Call for Entries: Periodic Table of the Elements



Jessica Helfand and I are building a collection of Periodic Tables and hope to publish a book on their scientific, visual and cultural history. We are looking for examples — historical or contemporary — of interesting, innovative, unusual, compelling, daring, exotic versions of the Periodic Table of the Elements.

Specifically:

Real Science
We have a fairly substantial collection of images of early (pre-19th century) systems for categorizing elements; extensive materials related to Mendeleev and his original Periodic Table; and alternative graphic systems proposed by chemists. We are seeking additional original materials to help us document the Periodic Table's history and evolution.

Applications: Subject
We have inventoried Periodic Tables invoked as an armature for any of a number of odd subjects, including beers; fruits; cereals; nuts; sex; desserts; fonts; subversive elements; cultural elements; and more. We welcome additions to this ever-growing list and invite you to send examples.

Applications: Form
Part of this inventory has revealed unusual adaptations of the Periodic Table in signage or on T-shirts; in advertising, annual reports and posters; on menus; in songs; even on buildings and in architecture. We welcome additions to this ever-growing list and invite you to send examples.

The Fine Print
We need original materials or high-quality scans, as well as full bibliographic information and design credits. We will post all items received as comments to this blog thread; this will serve as a public archive of the items received.

Original materials can be sent to:
William Drenttel
Winterhouse
71 Undermountain Road
P.O. Box 159
Falls Vilage, CT 06031
[email protected].

To launch this project, I'd like to share three recent finds:

01. Call for Entries for the Architectural League of New York, 2002
Michael Bierut has fessed up to the sin of faux science, and has submitted this item:



02. Fast Company Magazine, January 2004
An article on IBM's brain talent being for sale, art directed by Dean Markadakis:



03. Miracle of Science Bar & Grill Menu at MIT
At a bar near MIT in Boston called the Miracle of Science Bar & Grill, the menu is a Periodic Table done on a chauk board. Photos to be posted after my next beer there, unless any Boston-area readers familiar with this watering hole care to beat me to it!

[Other periodic tables are viewable in our lecture, Culture Is Not Always Popular.]

Posted in: Graphic Design, Science , Technology



Comments [42]

Several time-based interactive studies on the table were done by graduate graphic design students at NC State University and are well worth a look. The table was a core project in the New Information Environments studio course for two years. Professor Alton Banks of NC State's Chemistry Department supplied a refresher on decoding the elegant plot of electron shell configurations, etc. Dr. Banks was one of the first to do an interactive version of the chart. He presented reactions of most elements (some are only stable for a split second in a lab) on laser disk.

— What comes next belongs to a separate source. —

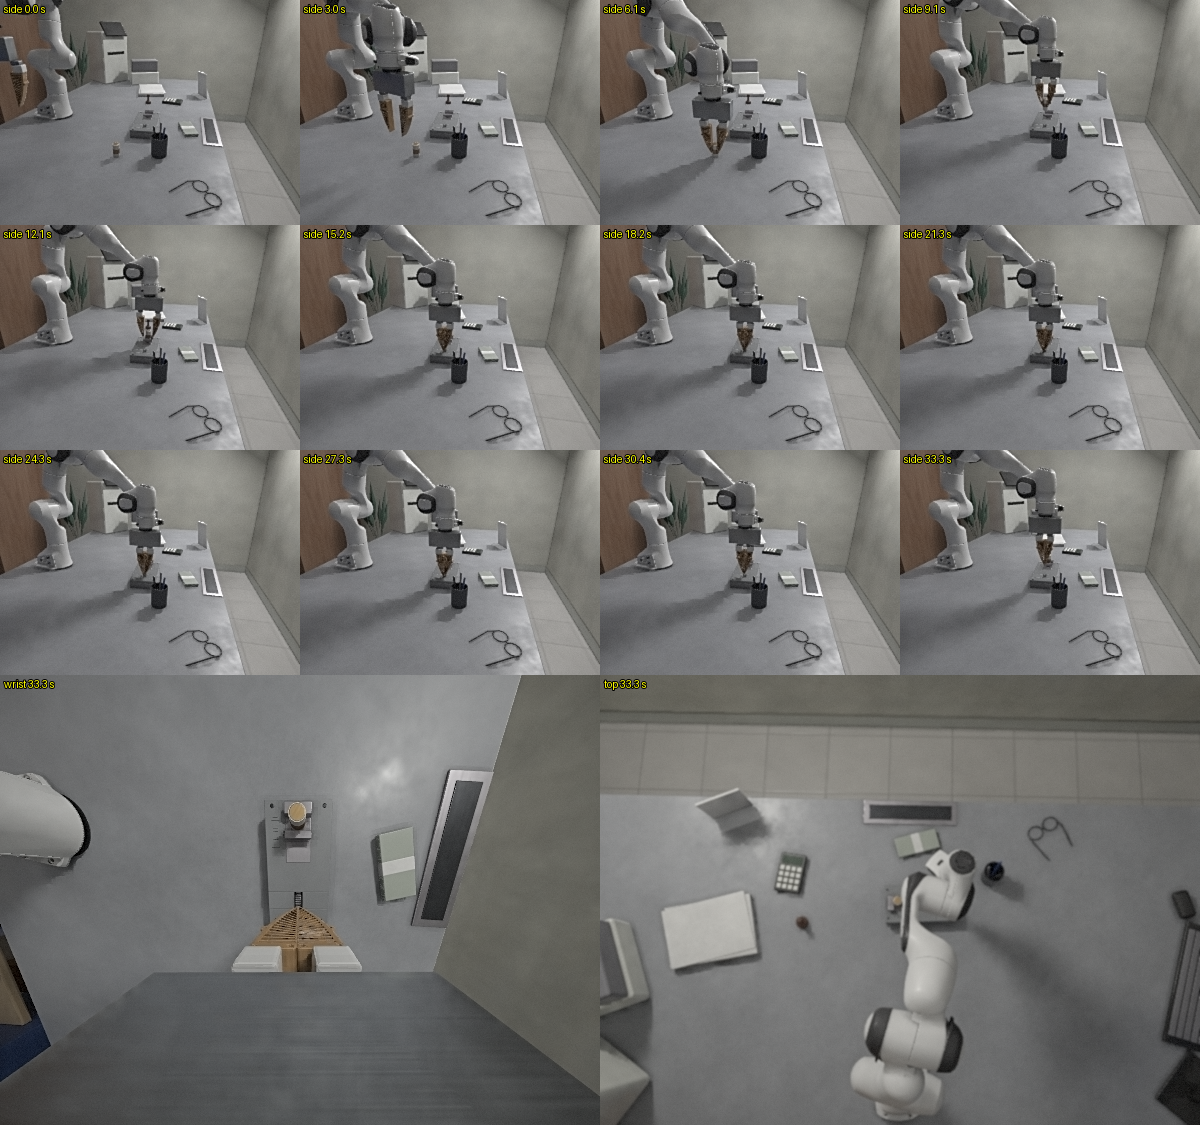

The student works included a morphology from alchemical symbolism to the present chart configuration, molecular hexagonal frequency in elements and natural states of being, historical patterns in the discovery or elements, as well as the revealing of hidden patterns within the chart through motion and case-sensitive mutability. You can take a look at two of these projects at AIGA's LOOP online mag. Stacie Rohrbach, professor at CMU, has a well detailed review of her project online as well. If you want more details, I will be glad to help.
Tony Brock
02.07.04
02:43

do a google image search and you will get some interesting results like this one -

http://www.twinlakes.k12.in.us/schools/rms/Elwood/periodictable.htm

http://www.chemistrycoach.com/periodic_tables.htm

http://www.giftmugs.com/sampler/prof_symblos/Periodic-Table-Elements-Text.htm

http://teachergifts.com/necktie_small/nt27.htm


stephen synnott
02.07.04
10:17

There's always the Periodic Table Table.
Su
02.07.04
05:41

Out of curiousity, do either of you have a background in chemistry (organic and inorganic), or are qualified in any scientific way to approach this subject?

What is the genesis and motive of this project -- beyond establishing an intellectual and academic claim of purposeful knowledge? I understand the graphic design significance, but I'm unclear about the need and the genuineness of your approach.

The Periodical table is a scientific standard -- a chemical dictionary, user manual, map, and history timeline all rolled into one. It's not a monopoly board you can translate into different versions for greater mass consumption.

With all due respect Mr. Drentell, how exactly are you (or Ms.Helfand) qualified again?
Jessie
02.10.04
08:03

Actually, after listening to the Winterhouse folks talk about the Periodic Table at the last AIGA conference, I doubt that this project is about promoting arbitrary redesigns of the table. They made some great points about how the structure and format of the table is intimately tied in with our understanding of the information it presents. I think pulling together a lot of approaches to organizing that information would a great chance to investigate how well all that data can be communicated to experts and amateurs alike. Jessie's point about the table being "a chemical dictionary, user manual, map, and history timeline all rolled into one" that can't be randomly reworked was exactly the point they made.
Sparky
02.10.04
09:02

Jessie, your question deserves a direct answer.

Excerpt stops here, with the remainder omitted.